Why would a powerlifter run a half marathon?

This year has brought with it a lot of change for myself, particularly in the realm of the type of exercise I choose to do. Up until recently my training consisted primarily of weight training, either for strength and/or size. Earlier this year I started CrossFit at which point my training shifted to more of a conditioning focus. Then a few months back I started adding in running as preparation for the Tough Mudder and the St. Jude half marathon later this year. So the question is, as a former powerlifter who used to slander all things running, why would I change my mind and start preparing for a half marathon? Three reasons:

  1. I needed to lose some weight. This time last year I was 60 lbs heavier. This made me incredibly strong but walking up a flight of stairs required oxygen. I could only handle being that heavy for so long before I decided it was time to do something. Combine that with coming off testosterone and suffering from some knee pain, I knew it was time to put strength to the side and start getting my body back to a healthy level. Running allowed me a chance to burn some extra calories in a more functional way than walking on the stepmill.

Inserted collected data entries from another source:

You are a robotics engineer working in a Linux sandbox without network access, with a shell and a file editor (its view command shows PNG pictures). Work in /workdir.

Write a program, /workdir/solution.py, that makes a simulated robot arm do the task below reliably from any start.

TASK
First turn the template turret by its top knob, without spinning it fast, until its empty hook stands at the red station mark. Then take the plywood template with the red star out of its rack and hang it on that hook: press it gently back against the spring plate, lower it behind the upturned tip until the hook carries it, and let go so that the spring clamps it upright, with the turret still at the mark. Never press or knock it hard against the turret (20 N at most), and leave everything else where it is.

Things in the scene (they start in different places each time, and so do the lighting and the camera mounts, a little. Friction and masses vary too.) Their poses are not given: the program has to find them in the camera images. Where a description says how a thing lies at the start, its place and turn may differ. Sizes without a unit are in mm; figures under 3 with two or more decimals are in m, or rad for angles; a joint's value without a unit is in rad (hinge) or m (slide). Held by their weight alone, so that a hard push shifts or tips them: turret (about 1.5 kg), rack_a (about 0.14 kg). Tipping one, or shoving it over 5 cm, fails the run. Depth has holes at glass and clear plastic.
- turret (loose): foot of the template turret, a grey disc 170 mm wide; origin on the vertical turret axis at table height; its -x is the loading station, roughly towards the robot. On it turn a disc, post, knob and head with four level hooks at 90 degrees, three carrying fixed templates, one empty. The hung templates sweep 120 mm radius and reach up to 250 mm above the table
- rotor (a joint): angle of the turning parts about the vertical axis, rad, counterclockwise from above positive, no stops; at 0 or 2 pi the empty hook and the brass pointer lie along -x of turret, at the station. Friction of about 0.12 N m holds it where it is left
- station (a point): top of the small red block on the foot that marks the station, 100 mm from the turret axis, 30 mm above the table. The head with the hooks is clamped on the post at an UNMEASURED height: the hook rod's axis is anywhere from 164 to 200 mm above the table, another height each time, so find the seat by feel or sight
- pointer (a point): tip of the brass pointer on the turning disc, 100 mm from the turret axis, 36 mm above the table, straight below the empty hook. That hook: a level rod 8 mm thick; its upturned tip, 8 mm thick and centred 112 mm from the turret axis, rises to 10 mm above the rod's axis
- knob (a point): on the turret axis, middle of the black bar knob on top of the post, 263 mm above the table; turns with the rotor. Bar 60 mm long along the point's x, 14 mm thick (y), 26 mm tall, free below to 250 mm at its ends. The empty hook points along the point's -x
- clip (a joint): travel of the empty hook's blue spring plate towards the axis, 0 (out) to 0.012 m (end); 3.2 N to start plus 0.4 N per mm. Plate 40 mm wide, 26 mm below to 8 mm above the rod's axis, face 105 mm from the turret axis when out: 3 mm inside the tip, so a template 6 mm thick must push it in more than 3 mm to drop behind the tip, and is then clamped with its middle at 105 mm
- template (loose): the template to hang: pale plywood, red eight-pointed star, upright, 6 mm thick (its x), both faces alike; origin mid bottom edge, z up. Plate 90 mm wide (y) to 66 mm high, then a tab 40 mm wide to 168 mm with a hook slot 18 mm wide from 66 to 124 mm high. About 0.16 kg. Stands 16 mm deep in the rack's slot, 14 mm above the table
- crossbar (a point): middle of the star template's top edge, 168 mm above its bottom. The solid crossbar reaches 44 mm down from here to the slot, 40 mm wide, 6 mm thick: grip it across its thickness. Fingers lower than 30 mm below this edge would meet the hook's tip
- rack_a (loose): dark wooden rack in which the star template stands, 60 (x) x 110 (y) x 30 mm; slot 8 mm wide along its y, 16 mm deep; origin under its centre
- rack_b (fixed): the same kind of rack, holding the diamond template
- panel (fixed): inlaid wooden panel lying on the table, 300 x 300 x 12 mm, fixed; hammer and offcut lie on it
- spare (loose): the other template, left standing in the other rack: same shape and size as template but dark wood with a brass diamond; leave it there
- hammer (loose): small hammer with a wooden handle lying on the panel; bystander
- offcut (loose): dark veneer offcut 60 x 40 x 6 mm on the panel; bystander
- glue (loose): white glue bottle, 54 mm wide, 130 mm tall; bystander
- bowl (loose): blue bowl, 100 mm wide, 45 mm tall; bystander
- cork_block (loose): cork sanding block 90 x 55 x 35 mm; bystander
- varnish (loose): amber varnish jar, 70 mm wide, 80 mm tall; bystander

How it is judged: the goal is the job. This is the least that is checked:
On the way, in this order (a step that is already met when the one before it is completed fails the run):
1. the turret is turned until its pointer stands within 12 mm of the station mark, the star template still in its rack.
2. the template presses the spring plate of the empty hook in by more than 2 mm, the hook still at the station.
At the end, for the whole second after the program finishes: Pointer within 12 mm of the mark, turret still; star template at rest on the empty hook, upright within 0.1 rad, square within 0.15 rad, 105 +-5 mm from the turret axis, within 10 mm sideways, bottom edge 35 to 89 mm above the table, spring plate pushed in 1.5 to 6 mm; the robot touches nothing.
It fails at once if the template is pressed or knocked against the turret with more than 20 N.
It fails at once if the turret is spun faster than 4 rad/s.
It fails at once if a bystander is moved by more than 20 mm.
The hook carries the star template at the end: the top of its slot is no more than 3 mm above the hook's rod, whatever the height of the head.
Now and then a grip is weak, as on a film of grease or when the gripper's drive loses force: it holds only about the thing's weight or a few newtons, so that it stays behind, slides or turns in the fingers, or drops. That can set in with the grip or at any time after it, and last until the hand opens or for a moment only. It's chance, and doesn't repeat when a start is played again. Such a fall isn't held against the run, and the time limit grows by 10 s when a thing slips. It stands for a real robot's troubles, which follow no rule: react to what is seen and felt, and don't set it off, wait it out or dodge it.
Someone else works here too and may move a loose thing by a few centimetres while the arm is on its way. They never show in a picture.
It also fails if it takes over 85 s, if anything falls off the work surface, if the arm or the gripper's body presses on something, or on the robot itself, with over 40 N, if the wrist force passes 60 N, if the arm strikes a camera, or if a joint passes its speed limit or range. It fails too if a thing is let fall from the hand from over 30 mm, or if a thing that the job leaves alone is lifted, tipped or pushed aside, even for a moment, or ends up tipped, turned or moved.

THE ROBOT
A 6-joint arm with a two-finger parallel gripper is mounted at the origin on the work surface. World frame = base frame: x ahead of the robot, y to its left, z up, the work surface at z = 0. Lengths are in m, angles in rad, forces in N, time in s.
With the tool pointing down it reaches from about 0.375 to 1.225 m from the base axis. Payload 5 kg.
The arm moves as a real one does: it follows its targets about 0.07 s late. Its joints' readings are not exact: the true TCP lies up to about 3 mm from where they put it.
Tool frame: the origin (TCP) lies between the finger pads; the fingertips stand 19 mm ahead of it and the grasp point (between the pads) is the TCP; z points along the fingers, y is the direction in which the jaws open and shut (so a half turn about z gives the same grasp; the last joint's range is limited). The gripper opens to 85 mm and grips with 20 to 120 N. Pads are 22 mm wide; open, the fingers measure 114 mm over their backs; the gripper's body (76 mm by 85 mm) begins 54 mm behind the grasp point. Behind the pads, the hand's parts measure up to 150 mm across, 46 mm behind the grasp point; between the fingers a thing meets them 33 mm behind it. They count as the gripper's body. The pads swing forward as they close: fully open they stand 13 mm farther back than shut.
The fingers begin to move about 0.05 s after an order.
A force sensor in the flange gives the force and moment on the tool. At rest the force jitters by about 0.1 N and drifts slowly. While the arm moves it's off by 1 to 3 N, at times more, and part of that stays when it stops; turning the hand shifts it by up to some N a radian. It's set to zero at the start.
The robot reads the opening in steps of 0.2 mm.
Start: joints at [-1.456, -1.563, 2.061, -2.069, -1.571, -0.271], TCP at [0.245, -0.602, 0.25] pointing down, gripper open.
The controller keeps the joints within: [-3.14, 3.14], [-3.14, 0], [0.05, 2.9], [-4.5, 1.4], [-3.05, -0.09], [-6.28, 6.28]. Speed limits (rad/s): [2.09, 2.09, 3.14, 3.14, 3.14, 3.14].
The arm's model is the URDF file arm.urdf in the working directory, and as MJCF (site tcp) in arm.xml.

  2. The adventures I want to do require a high level of conditioning. I’ve been itching really bad to go on an elk hunt next year. This is going to require some serious conditioning to be able to hike up and down the rocky mountains and pack out hundreds of lbs worth of meat. I’ve also been eyeing the summit of Mt Baker in Washington. It was recommended as a good starter mountain for mountaineering and the view looks incredible. I’ve also recently picked back up mountain biking so all these outdoor adventures require me to be able to put out a little bit more in the aerobic department.
  3. My mental toughness needed a major kick in the ass. While a high level of aerobic conditioning isn’t really vital for strength sports, that wasn’t the reason I said it was stupid. I said it was stupid because I was bad at it and it hurt to do it. Some obvious introspection shows that I was really just protecting my ego with this statement. In reality, running probably is something that everyone should do at some level. Human locomotion is a basic requirement for life and while we don’t all need to be able to run 5 min miles or run ultra marathons, the ability to move your body through space will give you a leg up on the competition once the zombies come. I still think running sucks, I think it’s stupid, and it hurts every time I do it but I do it because I don’t want to avoid something just because it causes me physical and/or mental pain. That limits life experience and growth. Instead, I try my best to embrace and push it a little farther each time. The difference between strength sports and running is that strength sports requires a decent amount of pain and suffering over a brief period of time. Running requires a much smaller amount of pain and suffering over a much longer period of time. This is the biggest challenge for me. I was used to psyching myself up for a maximum effort. I knew it would hurt but it’d be over soon. Running is just a constant sucky pain from step 1 until you finish. This has required a different mental approach for me and forced me to recognize how mentally weak I really was (and didn’t want to admit to). So now, running has become a mental challenge against myself to accept being uncomfortable, embrace it, and move forward regardless, one step at a time.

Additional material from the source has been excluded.